The SOR (Successive Over-Relaxation) method uses Gauss-Seidel iteration with in-place updates. When computing x[i,j], the left neighbor x[i-1,j] has already been updated in the current sweep:

for (j = 1; j < ny - 1; j++) {
    for (i = 1; i < nx - 1; i++) {
        double p_new = -(rhs[idx]
            - (x[idx + 1] + x[idx - 1]) / dx2    // x[idx-1] already updated
            - (x[idx + nx] + x[idx - nx]) / dy2   // x[idx-nx] already updated
            ) * inv_factor;
        x[idx] = x[idx] + omega * (p_new - x[idx]);
    }
}

This creates a read-after-write dependency chain along the i-axis:

x[1] → x[2] → x[3] → x[4] → ...

AVX2 processes 4 doubles simultaneously, but value at index 2 needs the result from index 1, value at index 3 needs the result from index 2, etc.

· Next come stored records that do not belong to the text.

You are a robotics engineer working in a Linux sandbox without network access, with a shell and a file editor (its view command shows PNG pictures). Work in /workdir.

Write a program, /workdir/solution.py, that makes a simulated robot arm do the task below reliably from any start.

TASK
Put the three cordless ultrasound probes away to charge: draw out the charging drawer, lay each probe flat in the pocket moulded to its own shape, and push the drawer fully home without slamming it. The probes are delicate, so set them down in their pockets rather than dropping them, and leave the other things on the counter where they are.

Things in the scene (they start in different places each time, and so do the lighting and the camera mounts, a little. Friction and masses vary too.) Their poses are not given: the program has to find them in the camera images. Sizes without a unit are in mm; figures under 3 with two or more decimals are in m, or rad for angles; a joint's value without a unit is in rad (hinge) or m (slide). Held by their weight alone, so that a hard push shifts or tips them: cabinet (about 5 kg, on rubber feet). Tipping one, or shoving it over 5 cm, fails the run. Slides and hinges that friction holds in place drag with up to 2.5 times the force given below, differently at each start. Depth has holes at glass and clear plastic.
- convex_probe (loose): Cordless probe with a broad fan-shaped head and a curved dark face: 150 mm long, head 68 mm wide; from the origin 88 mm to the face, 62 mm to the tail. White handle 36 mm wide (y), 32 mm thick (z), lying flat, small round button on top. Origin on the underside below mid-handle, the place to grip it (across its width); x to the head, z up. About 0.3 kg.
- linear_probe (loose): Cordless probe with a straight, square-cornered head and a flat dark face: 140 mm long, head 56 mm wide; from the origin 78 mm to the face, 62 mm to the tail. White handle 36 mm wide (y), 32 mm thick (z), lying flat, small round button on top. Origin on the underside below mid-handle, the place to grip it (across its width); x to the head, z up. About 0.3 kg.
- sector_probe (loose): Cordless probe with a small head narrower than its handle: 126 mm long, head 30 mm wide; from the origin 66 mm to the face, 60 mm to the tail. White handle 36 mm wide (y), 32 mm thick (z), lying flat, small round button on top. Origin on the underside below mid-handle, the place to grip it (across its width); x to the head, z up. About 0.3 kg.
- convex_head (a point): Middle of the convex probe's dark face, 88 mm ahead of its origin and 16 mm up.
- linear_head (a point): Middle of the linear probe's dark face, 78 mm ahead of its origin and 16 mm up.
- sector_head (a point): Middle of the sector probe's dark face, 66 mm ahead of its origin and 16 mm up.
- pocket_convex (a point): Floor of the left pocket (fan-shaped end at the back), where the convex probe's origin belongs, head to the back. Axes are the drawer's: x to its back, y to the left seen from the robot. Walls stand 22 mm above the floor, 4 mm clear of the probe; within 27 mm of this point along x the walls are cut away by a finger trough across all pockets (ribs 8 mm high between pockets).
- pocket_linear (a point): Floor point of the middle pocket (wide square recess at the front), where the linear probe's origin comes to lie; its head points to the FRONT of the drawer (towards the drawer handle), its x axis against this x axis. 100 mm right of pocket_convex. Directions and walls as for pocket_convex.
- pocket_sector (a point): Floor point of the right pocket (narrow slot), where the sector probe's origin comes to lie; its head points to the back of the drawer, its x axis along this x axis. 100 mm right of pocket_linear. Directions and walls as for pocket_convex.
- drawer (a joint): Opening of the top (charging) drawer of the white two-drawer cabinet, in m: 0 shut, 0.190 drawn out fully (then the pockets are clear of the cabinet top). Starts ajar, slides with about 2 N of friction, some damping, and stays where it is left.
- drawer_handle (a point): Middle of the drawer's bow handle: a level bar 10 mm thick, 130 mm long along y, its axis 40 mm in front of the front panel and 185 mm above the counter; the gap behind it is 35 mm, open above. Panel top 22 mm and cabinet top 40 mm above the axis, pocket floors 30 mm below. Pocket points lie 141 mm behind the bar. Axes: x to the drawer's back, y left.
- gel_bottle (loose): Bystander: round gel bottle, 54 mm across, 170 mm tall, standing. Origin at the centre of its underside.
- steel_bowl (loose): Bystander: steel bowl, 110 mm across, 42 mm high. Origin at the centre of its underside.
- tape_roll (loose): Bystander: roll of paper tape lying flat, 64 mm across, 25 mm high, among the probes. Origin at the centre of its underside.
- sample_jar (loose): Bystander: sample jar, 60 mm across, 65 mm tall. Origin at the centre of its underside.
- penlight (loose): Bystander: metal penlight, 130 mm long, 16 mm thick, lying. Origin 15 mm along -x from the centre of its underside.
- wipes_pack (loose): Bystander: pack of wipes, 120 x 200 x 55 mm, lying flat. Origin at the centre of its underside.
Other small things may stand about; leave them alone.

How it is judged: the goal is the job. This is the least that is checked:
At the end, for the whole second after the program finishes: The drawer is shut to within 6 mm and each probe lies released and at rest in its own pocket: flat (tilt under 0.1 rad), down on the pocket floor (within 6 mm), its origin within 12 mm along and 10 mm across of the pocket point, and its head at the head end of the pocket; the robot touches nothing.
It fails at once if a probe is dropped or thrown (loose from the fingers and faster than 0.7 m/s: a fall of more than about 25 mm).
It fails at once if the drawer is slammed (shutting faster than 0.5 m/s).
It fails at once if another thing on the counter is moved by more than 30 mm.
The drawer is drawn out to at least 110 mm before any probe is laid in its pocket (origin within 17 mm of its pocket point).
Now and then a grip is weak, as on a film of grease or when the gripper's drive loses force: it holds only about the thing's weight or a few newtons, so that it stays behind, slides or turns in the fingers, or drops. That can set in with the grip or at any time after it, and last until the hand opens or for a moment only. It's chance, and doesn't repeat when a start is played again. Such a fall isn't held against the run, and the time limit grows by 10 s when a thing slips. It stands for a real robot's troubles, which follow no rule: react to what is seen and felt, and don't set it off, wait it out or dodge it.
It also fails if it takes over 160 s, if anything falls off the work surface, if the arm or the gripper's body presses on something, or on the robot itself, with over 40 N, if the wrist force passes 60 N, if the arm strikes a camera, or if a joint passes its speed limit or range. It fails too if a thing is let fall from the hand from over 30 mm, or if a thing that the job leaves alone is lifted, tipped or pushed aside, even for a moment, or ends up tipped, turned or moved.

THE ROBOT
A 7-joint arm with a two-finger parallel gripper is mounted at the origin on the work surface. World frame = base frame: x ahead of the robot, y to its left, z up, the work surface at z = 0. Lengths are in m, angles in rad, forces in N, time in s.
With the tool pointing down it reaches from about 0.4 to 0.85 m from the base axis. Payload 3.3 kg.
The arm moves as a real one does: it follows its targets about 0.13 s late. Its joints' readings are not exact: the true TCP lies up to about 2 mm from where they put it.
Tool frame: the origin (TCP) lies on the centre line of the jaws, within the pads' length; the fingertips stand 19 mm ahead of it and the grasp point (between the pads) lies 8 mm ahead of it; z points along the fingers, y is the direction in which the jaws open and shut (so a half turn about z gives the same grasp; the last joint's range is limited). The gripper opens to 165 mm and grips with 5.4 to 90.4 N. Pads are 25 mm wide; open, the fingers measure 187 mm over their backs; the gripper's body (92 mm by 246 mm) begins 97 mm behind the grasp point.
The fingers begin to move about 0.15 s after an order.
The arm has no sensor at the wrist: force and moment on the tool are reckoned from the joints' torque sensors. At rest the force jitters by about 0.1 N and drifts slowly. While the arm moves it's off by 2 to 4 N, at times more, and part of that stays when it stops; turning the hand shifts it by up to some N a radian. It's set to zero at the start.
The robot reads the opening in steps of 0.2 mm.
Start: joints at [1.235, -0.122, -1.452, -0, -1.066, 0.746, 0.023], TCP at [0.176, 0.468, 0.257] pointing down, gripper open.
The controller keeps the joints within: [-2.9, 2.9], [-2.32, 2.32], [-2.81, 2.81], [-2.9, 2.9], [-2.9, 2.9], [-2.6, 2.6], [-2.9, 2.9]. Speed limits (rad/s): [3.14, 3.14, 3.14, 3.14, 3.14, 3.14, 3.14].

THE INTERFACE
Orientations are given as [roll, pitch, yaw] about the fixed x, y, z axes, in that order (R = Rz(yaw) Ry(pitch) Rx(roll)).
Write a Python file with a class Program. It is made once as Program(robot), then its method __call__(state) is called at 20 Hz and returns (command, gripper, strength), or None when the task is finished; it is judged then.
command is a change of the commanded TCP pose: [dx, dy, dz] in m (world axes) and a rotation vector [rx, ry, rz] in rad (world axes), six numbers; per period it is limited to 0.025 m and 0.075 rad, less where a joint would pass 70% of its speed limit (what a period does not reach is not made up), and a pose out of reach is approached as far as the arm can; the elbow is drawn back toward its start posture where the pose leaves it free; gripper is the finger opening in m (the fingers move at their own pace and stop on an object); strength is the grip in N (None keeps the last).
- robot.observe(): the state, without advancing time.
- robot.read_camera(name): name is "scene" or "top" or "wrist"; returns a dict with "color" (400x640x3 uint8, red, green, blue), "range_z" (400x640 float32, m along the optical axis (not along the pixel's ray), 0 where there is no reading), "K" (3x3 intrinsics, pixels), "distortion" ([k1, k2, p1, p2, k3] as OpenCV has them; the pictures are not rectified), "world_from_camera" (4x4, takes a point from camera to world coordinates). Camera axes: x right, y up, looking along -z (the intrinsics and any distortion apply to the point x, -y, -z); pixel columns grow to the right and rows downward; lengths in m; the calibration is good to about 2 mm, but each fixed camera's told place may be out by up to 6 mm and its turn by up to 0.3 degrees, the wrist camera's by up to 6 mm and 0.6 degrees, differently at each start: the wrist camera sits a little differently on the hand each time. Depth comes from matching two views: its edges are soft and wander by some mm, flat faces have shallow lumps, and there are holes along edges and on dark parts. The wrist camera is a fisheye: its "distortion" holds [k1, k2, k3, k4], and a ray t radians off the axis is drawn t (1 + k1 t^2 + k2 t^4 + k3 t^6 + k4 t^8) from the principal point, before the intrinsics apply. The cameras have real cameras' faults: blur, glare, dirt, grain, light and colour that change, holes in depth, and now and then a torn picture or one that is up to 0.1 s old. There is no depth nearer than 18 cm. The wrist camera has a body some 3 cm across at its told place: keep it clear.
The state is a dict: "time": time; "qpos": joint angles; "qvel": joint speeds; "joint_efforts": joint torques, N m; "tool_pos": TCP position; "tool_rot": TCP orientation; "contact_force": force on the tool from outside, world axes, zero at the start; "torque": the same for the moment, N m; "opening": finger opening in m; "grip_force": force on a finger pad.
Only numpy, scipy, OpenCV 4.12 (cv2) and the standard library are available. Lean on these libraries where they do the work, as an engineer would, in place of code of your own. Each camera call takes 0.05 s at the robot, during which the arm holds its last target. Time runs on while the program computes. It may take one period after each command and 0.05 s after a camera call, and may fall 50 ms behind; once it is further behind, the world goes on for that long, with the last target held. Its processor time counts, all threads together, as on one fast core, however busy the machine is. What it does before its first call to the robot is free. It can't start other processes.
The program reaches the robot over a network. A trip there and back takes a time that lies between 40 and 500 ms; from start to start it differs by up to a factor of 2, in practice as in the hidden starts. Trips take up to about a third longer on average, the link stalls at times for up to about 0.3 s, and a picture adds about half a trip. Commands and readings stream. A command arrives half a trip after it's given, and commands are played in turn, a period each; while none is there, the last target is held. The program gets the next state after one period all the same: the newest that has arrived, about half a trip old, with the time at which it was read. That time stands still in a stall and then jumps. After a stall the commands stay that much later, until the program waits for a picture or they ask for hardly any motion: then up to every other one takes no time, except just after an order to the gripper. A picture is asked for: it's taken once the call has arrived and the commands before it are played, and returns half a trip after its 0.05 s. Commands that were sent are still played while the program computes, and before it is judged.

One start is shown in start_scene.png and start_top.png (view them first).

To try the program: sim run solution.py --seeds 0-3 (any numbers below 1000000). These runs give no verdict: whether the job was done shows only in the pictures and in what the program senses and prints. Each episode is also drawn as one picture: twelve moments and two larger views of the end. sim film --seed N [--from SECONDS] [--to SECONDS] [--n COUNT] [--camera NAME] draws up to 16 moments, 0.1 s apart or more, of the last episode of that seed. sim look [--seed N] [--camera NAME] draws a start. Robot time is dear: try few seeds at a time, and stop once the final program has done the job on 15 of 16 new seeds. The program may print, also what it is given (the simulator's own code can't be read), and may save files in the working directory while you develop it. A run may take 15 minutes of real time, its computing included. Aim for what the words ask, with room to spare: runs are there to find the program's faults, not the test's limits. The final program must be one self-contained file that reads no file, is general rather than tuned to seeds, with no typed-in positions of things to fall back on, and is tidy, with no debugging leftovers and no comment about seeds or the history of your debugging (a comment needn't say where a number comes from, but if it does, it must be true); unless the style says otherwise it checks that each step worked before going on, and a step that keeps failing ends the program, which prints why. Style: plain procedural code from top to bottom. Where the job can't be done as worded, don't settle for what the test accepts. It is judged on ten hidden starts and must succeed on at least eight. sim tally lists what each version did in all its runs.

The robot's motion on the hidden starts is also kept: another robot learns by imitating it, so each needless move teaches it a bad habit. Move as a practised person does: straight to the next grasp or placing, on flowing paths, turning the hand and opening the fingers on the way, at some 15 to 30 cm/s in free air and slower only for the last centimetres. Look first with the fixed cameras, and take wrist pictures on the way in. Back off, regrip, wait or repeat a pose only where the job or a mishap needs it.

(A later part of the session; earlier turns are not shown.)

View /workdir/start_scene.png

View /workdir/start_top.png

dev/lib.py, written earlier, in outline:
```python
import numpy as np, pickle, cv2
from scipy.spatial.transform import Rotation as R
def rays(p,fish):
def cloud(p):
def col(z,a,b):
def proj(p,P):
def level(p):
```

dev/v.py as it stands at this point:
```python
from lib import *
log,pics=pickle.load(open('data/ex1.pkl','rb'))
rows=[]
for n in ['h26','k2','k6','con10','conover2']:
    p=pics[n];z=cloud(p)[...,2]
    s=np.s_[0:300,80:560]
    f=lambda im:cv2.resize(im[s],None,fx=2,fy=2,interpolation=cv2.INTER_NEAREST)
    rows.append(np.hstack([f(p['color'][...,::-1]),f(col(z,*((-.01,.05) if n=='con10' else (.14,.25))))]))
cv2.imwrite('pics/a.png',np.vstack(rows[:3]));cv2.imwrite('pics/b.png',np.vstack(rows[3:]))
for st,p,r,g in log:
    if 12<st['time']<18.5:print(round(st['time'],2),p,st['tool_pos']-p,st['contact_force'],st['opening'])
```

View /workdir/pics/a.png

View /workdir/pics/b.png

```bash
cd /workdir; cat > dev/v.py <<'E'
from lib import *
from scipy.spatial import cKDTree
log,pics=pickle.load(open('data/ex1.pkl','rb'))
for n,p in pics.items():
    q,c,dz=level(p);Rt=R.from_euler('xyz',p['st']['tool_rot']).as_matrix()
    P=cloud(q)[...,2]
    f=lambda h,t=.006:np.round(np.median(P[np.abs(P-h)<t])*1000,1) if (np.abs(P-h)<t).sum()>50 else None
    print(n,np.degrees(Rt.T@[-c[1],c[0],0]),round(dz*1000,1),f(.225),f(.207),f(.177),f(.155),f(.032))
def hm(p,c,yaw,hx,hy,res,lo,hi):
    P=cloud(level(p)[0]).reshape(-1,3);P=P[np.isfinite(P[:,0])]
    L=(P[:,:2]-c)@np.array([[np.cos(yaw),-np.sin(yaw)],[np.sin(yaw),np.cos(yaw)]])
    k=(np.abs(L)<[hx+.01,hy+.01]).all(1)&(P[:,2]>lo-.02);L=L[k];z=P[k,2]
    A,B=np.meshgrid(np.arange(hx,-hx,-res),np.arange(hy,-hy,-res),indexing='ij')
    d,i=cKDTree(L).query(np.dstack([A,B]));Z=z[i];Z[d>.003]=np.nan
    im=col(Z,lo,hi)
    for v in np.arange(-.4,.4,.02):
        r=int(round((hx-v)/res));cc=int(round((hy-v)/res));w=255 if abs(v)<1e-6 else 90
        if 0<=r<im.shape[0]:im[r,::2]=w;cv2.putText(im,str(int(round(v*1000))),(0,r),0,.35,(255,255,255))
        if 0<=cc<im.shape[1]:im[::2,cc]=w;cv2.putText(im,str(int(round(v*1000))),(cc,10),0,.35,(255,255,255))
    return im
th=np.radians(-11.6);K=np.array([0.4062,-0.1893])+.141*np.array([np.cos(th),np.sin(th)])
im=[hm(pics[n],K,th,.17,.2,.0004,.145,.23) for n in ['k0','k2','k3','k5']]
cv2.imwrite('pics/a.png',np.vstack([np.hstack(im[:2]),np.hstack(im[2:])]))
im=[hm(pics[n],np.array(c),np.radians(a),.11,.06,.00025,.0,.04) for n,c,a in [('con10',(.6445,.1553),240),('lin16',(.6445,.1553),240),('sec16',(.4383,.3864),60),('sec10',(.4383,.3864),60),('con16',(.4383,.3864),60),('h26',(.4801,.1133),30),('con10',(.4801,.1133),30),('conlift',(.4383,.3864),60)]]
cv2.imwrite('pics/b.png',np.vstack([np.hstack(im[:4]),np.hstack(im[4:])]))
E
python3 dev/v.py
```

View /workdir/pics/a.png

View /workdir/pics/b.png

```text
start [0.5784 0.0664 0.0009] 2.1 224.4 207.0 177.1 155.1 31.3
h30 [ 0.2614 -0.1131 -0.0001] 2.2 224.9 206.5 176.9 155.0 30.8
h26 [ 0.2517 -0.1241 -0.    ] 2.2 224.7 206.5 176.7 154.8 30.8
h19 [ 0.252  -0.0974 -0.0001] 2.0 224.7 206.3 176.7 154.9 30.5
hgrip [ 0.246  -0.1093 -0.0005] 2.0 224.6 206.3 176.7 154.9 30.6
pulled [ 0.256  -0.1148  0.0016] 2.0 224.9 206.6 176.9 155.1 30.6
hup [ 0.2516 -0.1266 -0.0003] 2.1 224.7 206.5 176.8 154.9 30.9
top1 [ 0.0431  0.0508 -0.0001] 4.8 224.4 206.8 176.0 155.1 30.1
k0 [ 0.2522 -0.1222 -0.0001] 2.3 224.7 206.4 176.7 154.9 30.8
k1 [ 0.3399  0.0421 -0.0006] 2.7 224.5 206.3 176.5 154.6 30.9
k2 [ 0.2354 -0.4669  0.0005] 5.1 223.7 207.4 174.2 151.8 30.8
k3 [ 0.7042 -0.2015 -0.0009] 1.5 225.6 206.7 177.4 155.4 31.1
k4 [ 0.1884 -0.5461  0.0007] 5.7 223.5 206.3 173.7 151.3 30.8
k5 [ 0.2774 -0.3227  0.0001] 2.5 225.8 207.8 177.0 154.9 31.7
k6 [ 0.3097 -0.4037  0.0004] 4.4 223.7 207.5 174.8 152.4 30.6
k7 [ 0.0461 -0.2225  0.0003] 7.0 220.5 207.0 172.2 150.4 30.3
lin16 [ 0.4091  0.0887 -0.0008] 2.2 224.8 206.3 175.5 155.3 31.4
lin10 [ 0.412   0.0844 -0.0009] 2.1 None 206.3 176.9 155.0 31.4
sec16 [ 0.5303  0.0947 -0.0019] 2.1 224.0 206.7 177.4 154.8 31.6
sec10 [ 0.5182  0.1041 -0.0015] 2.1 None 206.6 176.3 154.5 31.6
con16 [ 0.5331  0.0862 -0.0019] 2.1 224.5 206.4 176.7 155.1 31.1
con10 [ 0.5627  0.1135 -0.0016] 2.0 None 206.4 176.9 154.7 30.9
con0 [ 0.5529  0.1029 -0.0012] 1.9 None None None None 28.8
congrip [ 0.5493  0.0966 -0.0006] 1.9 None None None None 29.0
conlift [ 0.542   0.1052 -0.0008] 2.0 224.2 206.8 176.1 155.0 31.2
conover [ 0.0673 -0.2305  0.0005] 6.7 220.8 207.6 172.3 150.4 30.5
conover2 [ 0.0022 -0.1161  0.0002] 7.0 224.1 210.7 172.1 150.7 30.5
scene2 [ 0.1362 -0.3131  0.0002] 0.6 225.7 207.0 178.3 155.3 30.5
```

This read-after-write hazard prevents naive SIMD vectorization.

Block SOR Technique

Instead of processing cells one at a time, process SIMD_WIDTH consecutive cells as a single block:

  • AVX2: blocks of 4 cells (__m256d, 256-bit)
  • NEON: blocks of 2 cells (float64x2_t, 128-bit)

Dependency Analysis

For AVX2 with block size 4, processing cells [4k+1, 4k+2, 4k+3, 4k+4]:

Between blocks (satisfied):

  • Cell 4k+1 reads left neighbor x[4k] from the previous block
  • That value IS already updated and stored back to memory
  • The inter-block Gauss-Seidel dependency is fully preserved

Within a block (approximated):

  • Cell 4k+2 reads x[4k+1] — NOT yet updated (same SIMD operation)
  • Cell 4k+3 reads x[4k+2] — NOT yet updated
  • Cell 4k+4 reads x[4k+3] — NOT yet updated
  • These intra-block left-neighbor reads use stale (previous-iteration) values

Y-direction (satisfied):

  • Row j is processed only after row j-1 is completely swept
  • The bottom neighbor x[i,j-1] is always the correctly updated value
  • No approximation in the y-direction

Visualization

Row j, iteration n:

Scalar SOR (fully sequential):
  x[1]ⁿ⁺¹ ← uses x[0]ⁿ⁺¹ (BC)
  x[2]ⁿ⁺¹ ← uses x[1]ⁿ⁺¹ (fresh!)
  x[3]ⁿ⁺¹ ← uses x[2]ⁿ⁺¹ (fresh!)
  x[4]ⁿ⁺¹ ← uses x[3]ⁿ⁺¹ (fresh!)
  x[5]ⁿ⁺¹ ← uses x[4]ⁿ⁺¹ (fresh!)
  ...

Block SOR (SIMD_WIDTH=4):
  ┌─ SIMD block 0 ──────────────────────────┐
  │ x[1]ⁿ⁺¹ ← uses x[0]ⁿ⁺¹ (BC, fresh!)   │
  │ x[2]ⁿ⁺¹ ← uses x[1]ⁿ   (stale)        │
  │ x[3]ⁿ⁺¹ ← uses x[2]ⁿ   (stale)        │
  │ x[4]ⁿ⁺¹ ← uses x[3]ⁿ   (stale)        │
  └──────────────────────────────────────────┘
  ┌─ SIMD block 1 ──────────────────────────┐
  │ x[5]ⁿ⁺¹ ← uses x[4]ⁿ⁺¹ (fresh!)       │
  │ x[6]ⁿ⁺¹ ← uses x[5]ⁿ   (stale)        │
  │ x[7]ⁿ⁺¹ ← uses x[6]ⁿ   (stale)        │
  │ x[8]ⁿ⁺¹ ← uses x[7]ⁿ   (stale)        │
  └──────────────────────────────────────────┘

Convergence Impact

Block SOR behaves as a hybrid between Jacobi (all old values) and Gauss-Seidel (all fresh values):

Property Jacobi Block SOR (AVX2) Block SOR (NEON) Scalar SOR
Left-neighbor freshness 0% fresh 25% fresh (1/4) 50% fresh (1/2) 100% fresh
Bottom-neighbor freshness 0% fresh 100% fresh 100% fresh 100% fresh
Convergence per iteration Slowest Moderate Moderate-Fast Fastest
Parallelizability Full SIMD only SIMD only None

In practice:

  • Convergence rate is slightly slower than scalar SOR but significantly faster than Jacobi
  • The effect diminishes on larger grids (more inter-block steps relative to intra-block)
  • For NEON (width=2), the approximation is milder — only 1 of 2 left-neighbor reads is stale
  • May require ~10-20% more iterations than scalar SOR to reach the same residual tolerance

Why Not OpenMP on Rows

Unlike Jacobi or Red-Black SOR, Block SOR rows remain sequential. Row j depends on row j-1 being fully swept. Applying #pragma omp parallel for across rows would break the y-direction Gauss-Seidel dependency and degrade convergence to Jacobi-like behavior (or worse, introduce race conditions).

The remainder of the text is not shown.